10.07.2015 Milliyet-Ankara Gazetesi
Ateş
mi saçmış bal mı damlamış, doğrunun acısıyla isyan dolu satırlar dökülmüş
elinden. Gençlerinin geleceğini, ülkenin geleceğiyle planlayamayan devletin,
röntgenini çekmiş adeta. SOCAR Türkiye Başkanı Kenan Yavuz, günü
kurtarmacılığı, ahşabı ağır bir tokmakla kafamıza kafamıza vurmuş belki dank eder
diye.
Dünyanın
en köklü petrol şirketlerinden biri Azerbaycan Devleti’nin petrol şirketi SOCAR.
Petrol, doğalgaz, enerji ve bilişim alanında ciddi yatırımları var. Türkiye’de
de Petkim üzerinden çok büyük yatırımlar yaptığı gibi yenilerine hazırlanıyor. Önümüzdeki
10 yıl içinde, Türkiye’yi kapsayan 20 milyar dolarlık yani yaklaşık 50
milyarlık (katrilyon) yatırım planlıyor. Bölgemizde oluşturulan enerji koridoru
Trans Anadolu Doğal Gaz Boru Hattı TANAP’ın da faal ortağı.
Tokmak darbesi gibi
düşünceler
İşte
Kenan Yavuz, bu firmanın Türkiye Başkanı. 8 Temmuz’da, internette paylaştığı
düşünceleri haber oldu. Düşüncelerin aksini iddia edenin, baş ve küçük parmağı
iyice açarak, alnı karışlanabilir. Önce bakalım ne demiş Kenan Yavuz:
- Nitelikli ara işgücü
bulamıyoruz. Üniversite bitirdim diye eline diploma alan, “Ben ne zaman müdür
olacağım?” demeye başlıyor.
- Gecekondu üniversiteler
kuruluyor. Buralardan mezun çocuklarımız ve ailelerin beklentileri yükseliyor.
- Ailelere sesleniyorum, sitcom üniversitelere
çocuklarınızı gönderip hayatlarını karartmayın. İş bulamazlar.
- Zira her on ara işgücüne
karşı, sadece bir üniversite mezununa ihtiyaç var.

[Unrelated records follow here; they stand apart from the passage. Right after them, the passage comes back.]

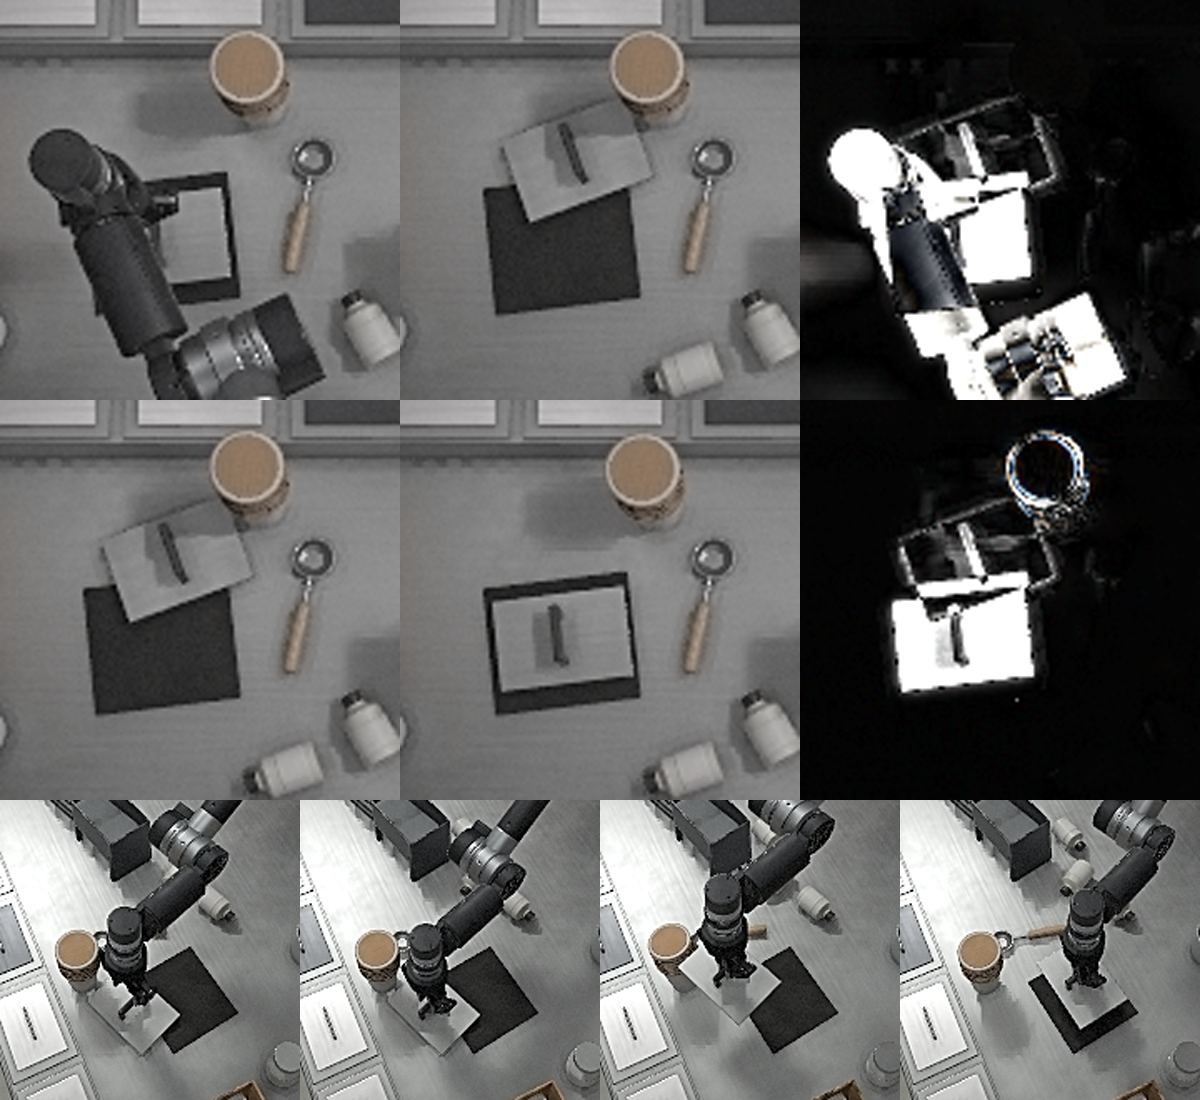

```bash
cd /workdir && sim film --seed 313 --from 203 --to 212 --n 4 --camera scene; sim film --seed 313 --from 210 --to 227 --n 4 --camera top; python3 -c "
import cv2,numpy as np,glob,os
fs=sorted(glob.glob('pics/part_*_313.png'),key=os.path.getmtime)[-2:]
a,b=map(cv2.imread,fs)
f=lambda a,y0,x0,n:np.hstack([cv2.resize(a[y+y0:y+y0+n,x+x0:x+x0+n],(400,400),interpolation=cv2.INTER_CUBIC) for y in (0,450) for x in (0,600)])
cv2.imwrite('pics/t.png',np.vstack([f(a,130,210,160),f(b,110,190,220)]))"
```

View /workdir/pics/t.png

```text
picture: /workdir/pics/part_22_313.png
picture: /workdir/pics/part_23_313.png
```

- Sanayici olarak bir gün bile YÖK, bizlere sormuyor
“İstihdama dair ihtiyaçlarımız nelerdir?” diye. Kafasına göre hareket ediyor.
Sonuç ise ortada.
- YÖK eğer talep ederse çöpe attığım üniversite
mezunlarının CV'lerini (özgeçmişlerini), kendilerine hediye edebilirim.
- Meslek yüksek okulları ve teknik meslek eğitimi
teşvik edilmeli, teknik olmayan meslek yüksek okulları kapatılmalıdır.
- YÖK,
sürdürülemez bir düzen kurdu. Kaynaklarımız heba oluyor, yazık oluyor. Radikal
reformlar yapılmalıdır.
- Buradan
YÖK'e sesleniyorum, gelecek üç yıl içinde binlerce meslek eğitimli işçi
istihdam edeceğim. Üniversite mezunlarına ise kapım kapalı.
Maden
işçisi üniversite mezunu
Var mı itirazı olan? Marketlere
tezgahtarlık, kasiyerlik, şirketlere
güvenlik görevlisi, kafelere garsonluk yapan üniversite mezunu yetiştiriyoruz.

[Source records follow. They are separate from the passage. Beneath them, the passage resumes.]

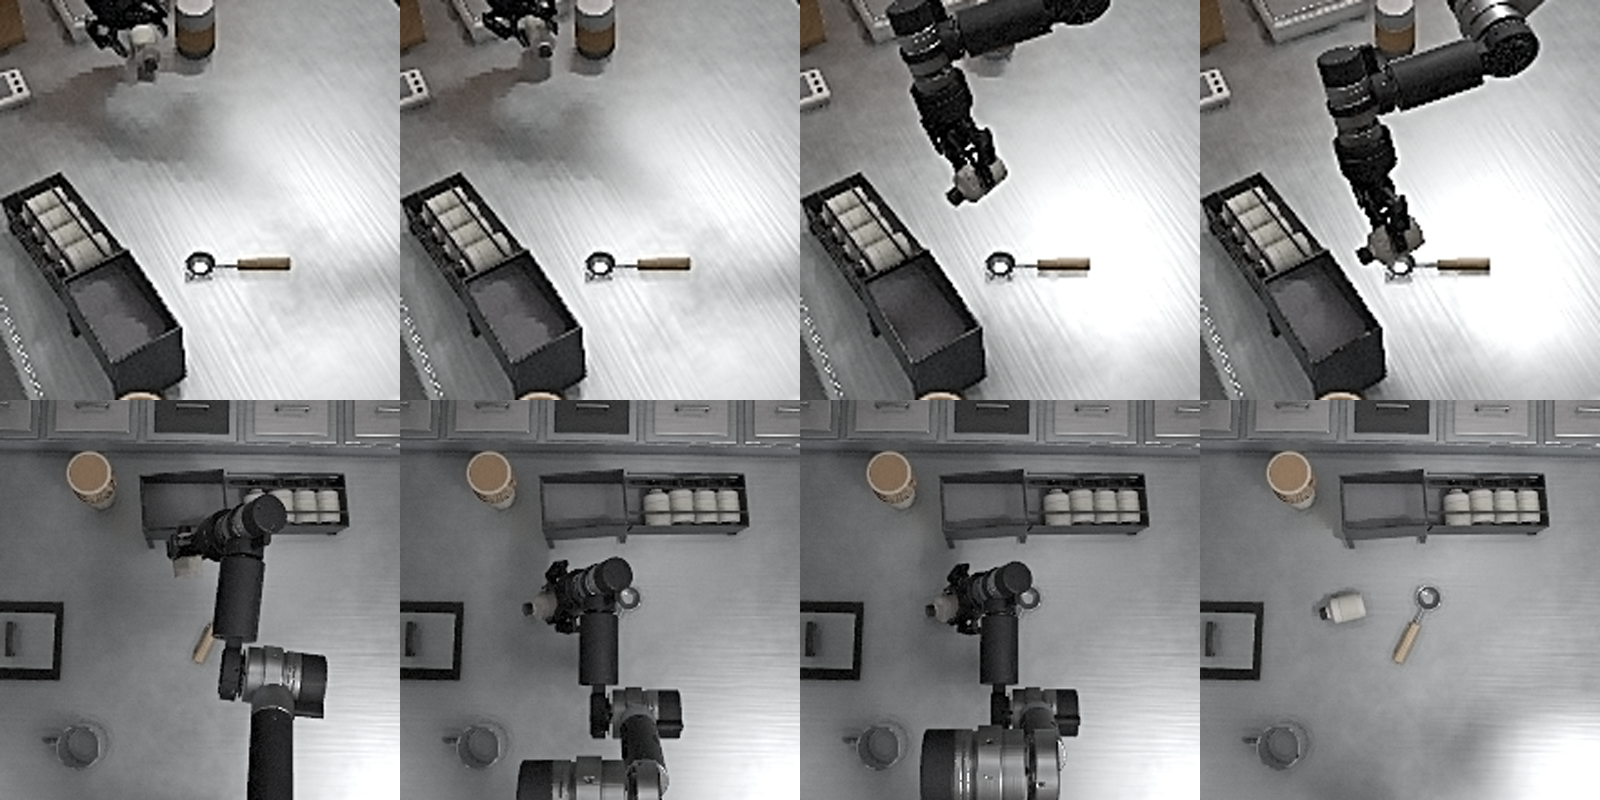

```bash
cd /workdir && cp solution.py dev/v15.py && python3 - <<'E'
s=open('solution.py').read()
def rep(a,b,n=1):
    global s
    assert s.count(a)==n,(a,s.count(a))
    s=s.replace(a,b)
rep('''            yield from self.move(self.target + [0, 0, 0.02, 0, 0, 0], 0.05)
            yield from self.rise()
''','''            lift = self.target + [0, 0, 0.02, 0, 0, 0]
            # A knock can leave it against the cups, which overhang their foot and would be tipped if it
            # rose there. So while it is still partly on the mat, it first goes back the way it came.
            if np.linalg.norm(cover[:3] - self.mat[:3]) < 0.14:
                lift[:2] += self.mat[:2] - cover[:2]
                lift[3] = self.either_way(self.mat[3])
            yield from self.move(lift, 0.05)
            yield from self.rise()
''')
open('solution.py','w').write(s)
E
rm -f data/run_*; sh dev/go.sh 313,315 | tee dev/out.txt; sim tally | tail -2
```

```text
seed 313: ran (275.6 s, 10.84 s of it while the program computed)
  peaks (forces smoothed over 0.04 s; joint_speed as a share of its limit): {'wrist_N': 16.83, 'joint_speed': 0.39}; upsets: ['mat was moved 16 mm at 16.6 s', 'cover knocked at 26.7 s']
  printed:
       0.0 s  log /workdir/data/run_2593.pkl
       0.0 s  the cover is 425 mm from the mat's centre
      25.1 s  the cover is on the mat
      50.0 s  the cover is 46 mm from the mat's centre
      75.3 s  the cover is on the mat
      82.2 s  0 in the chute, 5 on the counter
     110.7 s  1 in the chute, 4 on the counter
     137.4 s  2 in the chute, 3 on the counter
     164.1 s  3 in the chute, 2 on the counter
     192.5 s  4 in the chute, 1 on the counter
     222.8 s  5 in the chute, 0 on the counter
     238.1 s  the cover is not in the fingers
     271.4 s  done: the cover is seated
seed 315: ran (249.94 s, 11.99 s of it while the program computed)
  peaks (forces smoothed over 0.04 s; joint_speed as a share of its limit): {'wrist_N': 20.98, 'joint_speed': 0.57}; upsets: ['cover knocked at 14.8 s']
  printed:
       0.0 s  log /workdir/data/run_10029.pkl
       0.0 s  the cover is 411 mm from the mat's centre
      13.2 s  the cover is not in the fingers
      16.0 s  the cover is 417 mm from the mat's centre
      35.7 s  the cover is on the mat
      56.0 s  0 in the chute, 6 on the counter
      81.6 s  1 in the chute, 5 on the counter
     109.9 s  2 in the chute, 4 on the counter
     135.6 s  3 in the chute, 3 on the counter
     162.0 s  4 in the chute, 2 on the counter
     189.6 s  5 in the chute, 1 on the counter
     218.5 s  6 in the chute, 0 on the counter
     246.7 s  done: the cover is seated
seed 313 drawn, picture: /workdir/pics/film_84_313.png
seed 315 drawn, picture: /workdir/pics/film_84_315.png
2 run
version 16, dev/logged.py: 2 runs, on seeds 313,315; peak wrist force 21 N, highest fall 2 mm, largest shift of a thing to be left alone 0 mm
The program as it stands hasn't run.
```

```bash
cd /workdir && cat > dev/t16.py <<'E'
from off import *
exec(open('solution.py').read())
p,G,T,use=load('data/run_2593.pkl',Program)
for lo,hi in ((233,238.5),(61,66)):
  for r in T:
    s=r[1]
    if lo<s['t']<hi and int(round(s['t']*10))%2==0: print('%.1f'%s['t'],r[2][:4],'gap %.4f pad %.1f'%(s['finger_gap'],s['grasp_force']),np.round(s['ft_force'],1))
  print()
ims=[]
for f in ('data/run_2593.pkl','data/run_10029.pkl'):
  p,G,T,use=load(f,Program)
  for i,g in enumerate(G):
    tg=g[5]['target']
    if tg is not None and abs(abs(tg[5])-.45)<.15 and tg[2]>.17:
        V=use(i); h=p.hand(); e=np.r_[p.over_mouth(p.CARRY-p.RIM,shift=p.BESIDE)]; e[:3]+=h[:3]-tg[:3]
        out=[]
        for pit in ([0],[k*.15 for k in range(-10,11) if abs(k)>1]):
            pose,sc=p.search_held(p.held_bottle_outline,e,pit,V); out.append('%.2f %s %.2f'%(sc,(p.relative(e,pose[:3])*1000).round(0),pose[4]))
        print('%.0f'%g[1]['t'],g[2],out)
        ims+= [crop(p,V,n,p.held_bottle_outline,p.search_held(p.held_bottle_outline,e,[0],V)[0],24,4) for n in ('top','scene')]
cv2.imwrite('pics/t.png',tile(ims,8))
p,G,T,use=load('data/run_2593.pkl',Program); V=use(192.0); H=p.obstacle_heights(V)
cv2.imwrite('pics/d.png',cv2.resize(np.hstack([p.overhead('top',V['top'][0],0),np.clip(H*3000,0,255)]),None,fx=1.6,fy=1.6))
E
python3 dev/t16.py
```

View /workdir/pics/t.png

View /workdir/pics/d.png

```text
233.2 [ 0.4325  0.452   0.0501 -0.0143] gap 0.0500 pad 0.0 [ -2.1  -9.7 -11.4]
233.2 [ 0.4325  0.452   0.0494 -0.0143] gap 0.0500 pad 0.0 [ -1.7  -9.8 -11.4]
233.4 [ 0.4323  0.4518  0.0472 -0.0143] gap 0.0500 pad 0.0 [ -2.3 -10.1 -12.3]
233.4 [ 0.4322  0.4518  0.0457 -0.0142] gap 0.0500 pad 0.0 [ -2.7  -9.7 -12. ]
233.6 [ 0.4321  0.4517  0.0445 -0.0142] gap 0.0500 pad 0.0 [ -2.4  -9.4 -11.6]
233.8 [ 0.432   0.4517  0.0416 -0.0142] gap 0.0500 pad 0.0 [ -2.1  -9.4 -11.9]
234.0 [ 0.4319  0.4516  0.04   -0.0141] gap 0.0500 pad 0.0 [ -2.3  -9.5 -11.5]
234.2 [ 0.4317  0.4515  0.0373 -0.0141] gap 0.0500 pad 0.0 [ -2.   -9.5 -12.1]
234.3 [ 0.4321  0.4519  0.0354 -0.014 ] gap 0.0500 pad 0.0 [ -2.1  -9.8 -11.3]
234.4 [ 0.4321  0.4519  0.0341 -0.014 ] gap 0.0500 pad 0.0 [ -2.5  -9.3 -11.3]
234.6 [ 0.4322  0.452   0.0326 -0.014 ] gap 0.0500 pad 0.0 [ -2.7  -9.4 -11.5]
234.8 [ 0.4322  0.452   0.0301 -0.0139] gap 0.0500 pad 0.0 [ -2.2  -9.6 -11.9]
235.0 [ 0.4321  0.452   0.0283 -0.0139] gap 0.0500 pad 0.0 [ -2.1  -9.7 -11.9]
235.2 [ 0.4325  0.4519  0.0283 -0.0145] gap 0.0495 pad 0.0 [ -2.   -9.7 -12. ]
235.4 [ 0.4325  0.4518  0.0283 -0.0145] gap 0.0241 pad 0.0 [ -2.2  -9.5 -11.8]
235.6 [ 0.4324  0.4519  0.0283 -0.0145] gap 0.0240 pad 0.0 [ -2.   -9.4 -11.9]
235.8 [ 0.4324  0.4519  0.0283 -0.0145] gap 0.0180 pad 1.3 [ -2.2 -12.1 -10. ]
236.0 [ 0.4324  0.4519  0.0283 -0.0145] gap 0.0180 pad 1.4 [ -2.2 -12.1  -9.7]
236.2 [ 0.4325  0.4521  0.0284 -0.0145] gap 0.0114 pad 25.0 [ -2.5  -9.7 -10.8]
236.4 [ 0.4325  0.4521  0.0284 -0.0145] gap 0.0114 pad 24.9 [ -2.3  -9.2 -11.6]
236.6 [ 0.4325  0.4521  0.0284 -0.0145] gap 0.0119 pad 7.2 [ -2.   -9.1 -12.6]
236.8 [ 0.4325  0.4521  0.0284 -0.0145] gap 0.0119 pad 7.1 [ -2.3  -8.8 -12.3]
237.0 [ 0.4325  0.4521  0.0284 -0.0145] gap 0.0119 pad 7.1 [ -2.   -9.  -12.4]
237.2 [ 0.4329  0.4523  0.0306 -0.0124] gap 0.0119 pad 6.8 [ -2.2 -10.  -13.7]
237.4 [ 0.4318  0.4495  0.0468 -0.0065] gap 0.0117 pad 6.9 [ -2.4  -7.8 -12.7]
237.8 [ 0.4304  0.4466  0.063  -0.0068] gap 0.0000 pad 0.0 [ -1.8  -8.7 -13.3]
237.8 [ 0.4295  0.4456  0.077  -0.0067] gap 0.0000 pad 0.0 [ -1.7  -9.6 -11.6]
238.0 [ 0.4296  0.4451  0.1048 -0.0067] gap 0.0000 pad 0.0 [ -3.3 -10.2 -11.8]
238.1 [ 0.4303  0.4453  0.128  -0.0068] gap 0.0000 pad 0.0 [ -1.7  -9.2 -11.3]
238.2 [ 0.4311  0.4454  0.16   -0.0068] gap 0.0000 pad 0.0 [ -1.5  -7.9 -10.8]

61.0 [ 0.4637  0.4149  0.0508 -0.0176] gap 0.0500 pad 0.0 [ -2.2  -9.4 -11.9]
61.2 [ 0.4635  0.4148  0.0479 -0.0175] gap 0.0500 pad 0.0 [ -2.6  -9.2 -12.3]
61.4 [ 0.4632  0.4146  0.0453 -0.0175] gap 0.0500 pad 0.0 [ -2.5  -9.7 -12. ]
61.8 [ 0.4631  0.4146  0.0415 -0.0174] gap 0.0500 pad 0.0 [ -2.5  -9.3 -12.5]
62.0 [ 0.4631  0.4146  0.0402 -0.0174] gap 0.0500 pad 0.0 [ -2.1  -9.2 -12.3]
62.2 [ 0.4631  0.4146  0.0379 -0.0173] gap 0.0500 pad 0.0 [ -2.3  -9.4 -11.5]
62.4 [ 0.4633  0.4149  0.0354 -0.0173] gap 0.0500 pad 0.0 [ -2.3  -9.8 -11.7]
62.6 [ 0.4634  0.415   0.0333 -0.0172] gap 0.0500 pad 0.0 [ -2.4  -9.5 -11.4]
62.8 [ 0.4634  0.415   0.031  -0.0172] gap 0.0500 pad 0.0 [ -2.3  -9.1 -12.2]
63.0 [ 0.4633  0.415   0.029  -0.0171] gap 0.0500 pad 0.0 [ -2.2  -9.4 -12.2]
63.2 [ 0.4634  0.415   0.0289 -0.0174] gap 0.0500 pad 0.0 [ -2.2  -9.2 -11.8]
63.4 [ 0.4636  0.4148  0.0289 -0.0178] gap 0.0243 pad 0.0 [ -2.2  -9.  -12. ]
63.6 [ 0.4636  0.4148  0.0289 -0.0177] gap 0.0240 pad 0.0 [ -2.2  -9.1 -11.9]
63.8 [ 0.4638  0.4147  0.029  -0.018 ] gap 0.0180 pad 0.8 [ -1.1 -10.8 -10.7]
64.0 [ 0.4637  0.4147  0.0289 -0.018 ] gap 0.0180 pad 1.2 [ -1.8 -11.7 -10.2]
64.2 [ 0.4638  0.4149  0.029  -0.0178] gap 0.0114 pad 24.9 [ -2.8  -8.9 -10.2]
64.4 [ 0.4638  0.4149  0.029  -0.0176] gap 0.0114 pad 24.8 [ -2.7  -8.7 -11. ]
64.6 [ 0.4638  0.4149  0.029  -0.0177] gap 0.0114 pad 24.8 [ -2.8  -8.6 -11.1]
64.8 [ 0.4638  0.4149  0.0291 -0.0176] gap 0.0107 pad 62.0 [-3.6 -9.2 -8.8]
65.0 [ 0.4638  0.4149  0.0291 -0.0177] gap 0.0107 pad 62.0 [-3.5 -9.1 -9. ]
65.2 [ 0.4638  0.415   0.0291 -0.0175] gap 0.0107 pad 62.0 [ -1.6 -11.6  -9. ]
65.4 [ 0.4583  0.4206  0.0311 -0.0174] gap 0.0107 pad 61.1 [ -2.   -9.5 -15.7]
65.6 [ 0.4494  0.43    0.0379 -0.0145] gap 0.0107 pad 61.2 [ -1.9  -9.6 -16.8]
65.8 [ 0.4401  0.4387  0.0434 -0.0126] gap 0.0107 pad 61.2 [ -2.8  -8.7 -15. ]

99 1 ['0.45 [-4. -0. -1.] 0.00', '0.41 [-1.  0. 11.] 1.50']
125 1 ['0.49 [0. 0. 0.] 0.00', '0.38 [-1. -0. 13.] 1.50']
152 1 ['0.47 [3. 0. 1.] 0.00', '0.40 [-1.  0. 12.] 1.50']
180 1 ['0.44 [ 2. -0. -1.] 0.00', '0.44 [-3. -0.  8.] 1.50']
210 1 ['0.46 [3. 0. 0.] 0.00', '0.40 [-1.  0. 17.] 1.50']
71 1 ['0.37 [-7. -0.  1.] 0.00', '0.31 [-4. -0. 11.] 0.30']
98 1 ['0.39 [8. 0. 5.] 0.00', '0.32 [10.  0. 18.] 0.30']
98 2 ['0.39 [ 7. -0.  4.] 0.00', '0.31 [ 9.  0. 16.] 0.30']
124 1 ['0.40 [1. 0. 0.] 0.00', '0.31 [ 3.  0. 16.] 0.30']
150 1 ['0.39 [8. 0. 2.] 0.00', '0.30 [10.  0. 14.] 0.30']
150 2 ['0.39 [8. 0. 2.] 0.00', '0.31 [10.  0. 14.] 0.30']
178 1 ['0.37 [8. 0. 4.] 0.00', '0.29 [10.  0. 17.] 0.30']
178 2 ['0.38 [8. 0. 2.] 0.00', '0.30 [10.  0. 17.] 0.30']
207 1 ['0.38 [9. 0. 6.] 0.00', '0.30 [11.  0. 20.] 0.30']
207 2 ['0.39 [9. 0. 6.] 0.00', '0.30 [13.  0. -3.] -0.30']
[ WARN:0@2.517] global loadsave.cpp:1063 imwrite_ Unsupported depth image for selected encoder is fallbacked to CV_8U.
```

Zonguldak’ta maden işçisi sınavına girecek kadar çaresiz kalanları da
unutmayalım. Hem ortaöğretim hem yüksek öğretim sistemimiz, resmen işsiz ve
gizli işsizler üretme merkezi.
Ara eleman yetiştirmeyi ise
neredeyse tamamen bıraktık. Önce 4+4, sonra 4+4+4 sistemiyle çıraklık bitti.

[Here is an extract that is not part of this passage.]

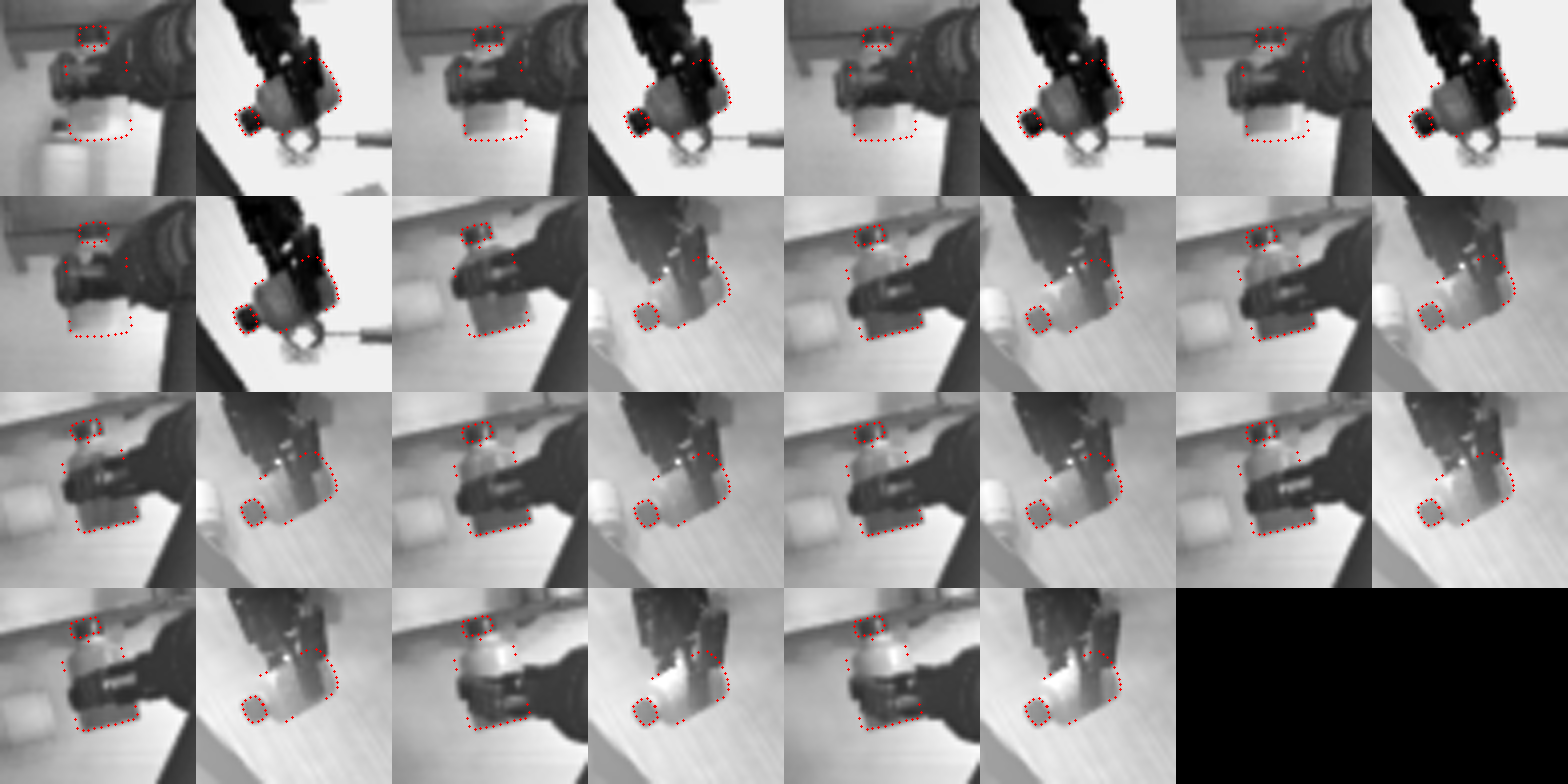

Bütün iş alanlarında çırak yetişmiyor artık. Sanayiciler, devletten umudu
kesince kendi okullarını ve teknokentlerini açarak sorunu çözmeye çalışırken
zanaatkar ve tüccarlarlar, henüz bu adımı atma kararında görünmüyor.
Oysa ülkenin, okuldan çıktığı gün
işe başlayacağı yüzbinlerce ara elemana ihtiyacı var. Artık sermayesi olan bir
ülke Türkiye ve yeni kurulduğu söylenen dünyada, üretimle varolabilir ancak. Ancak
ülke, genç neslini, ‘üniversite sınavı’ denen bir kıyma makinesinin, dershane denen
bıçaklarında öğütmekle meşgul. Ve dahi gözümüzü çıkaracak kadar önümüzde olduğu
halde geleceğin planlandığına dair hala hiçbir işaret görünmüyor. İş var,
işsizlik de var. Ama öğretim elemanı bile bulamayan üniversite açıyoruz habire.
Niye sanayici ya da zanaatkar
kendi okulunu açsın ayrıca. Ülkenin normal okulları, meslek okulları,
üniversiteleri ne işe yarıyor? Üretmeyen eğitimi ne yapalım, kapatın o zaman,
olmadığını bilelim bari.
Daha
kötüye gidiyor
Ankara sanayicileri, kendi
çıraklık ve teknik liselerini açarak önlem almaya çalışıyor ama devlet gibi
olmuyor, güçleri yettiği kadar. Devletin merkezi Ankara’da, devlete seslerini
duyuramıyorlar. Zanaatkarları ve tüccarları ise henüz ağırdan alıyor.